Denouncing censorship, the senator self-censored. “Certain views on topics”: he neglected to specify which views. He didn’t say that punishment is being meted out exclusively to critics of Israel and never to its supporters, or that those supporters are supplying homeland security with the names of the critics – in other words, collaborating in the very violations of constitutional rights that he decries.

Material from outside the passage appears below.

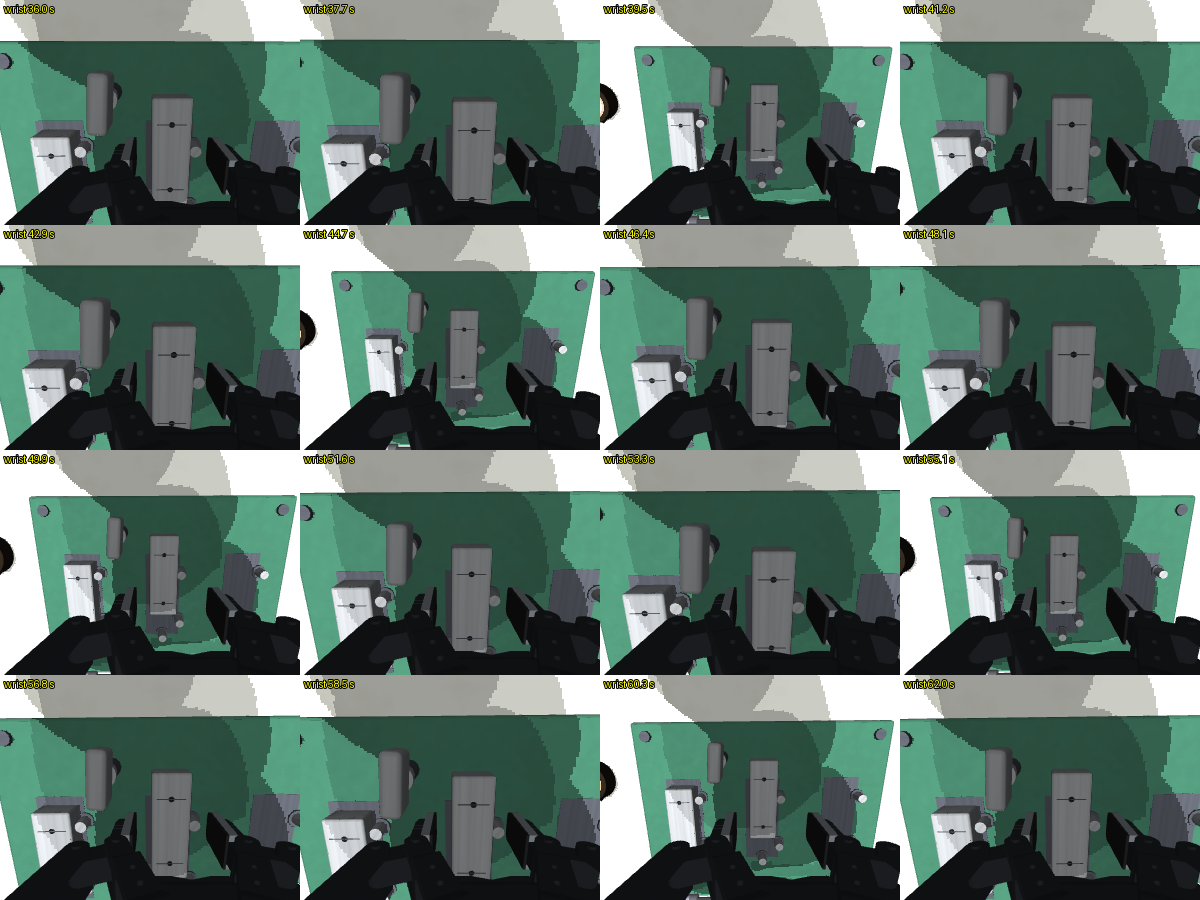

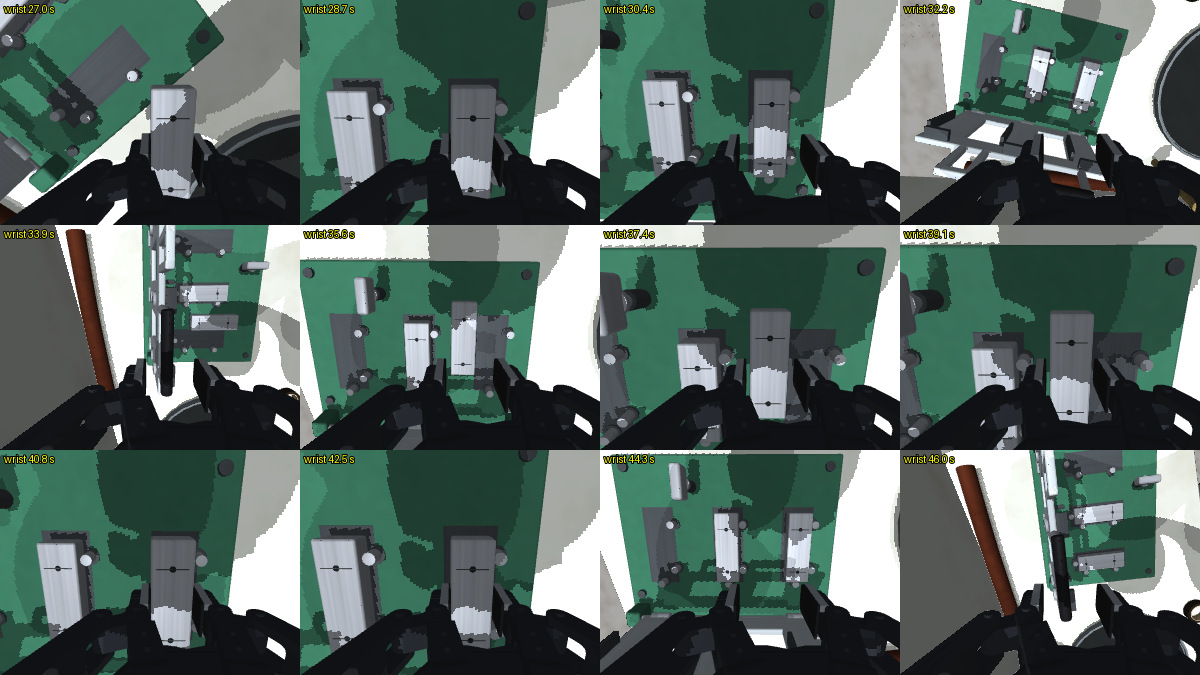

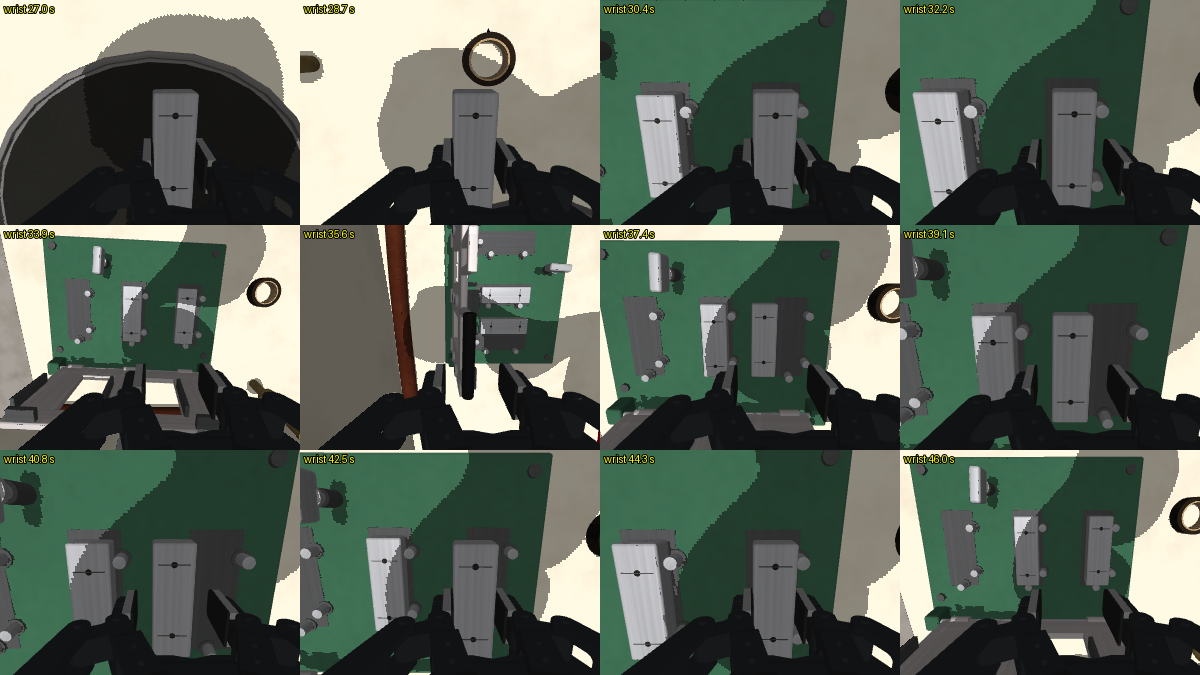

The atrocities Israel has been committing in Gaza since the temporary ceasefire collapsed are arguably the worst yet. Trump is cheering Bibi on like a fan at a wrestling match. His support of Israel’s policies is not only unconsciously racist, like Biden’s, but blatantly racist. Yet few Democrats are saying – or, more importantly, doing – anything to stop him. In fact, a few days after the speech, Booker voted against Bernie Sanders’ resolutions to block $8.8bn in arms sales to the Netanyahu government. Only 14 of his colleagues voted in favor.
Antiwar activists are having a hard time catching anyone’s eyes – including the eyes of those who are sympathetic to their cause
Perhaps senators are hoping their constituents won’t notice their inaction. Indeed, as the mudslide of executive orders buries immigrants, federal workers, transgender people, science, regulation, the economy, the rule of law and US democracy, it is hard for the press, or anyone else, to take their eyes off what is going on at home. Even when horrors are taking place abroad. Especially if they’re taking place in Palestine.
Above: Cory Booker advises AIPAC to recruit more African American students. Lots of luck with that, Booker.
The cynicism that supports the zio project in the US is so obvious to the naked eye. From Kamala Harris pretending to AIPAC that she and her brown/black sister were as children filling donation boxes for the JNF to Booker, a black presumably xtian becomming head of a Jewish students union. Sickening stuff.
Unfortunately he is unlikely to be primaried or will simply be replaced by another AIPAC employee.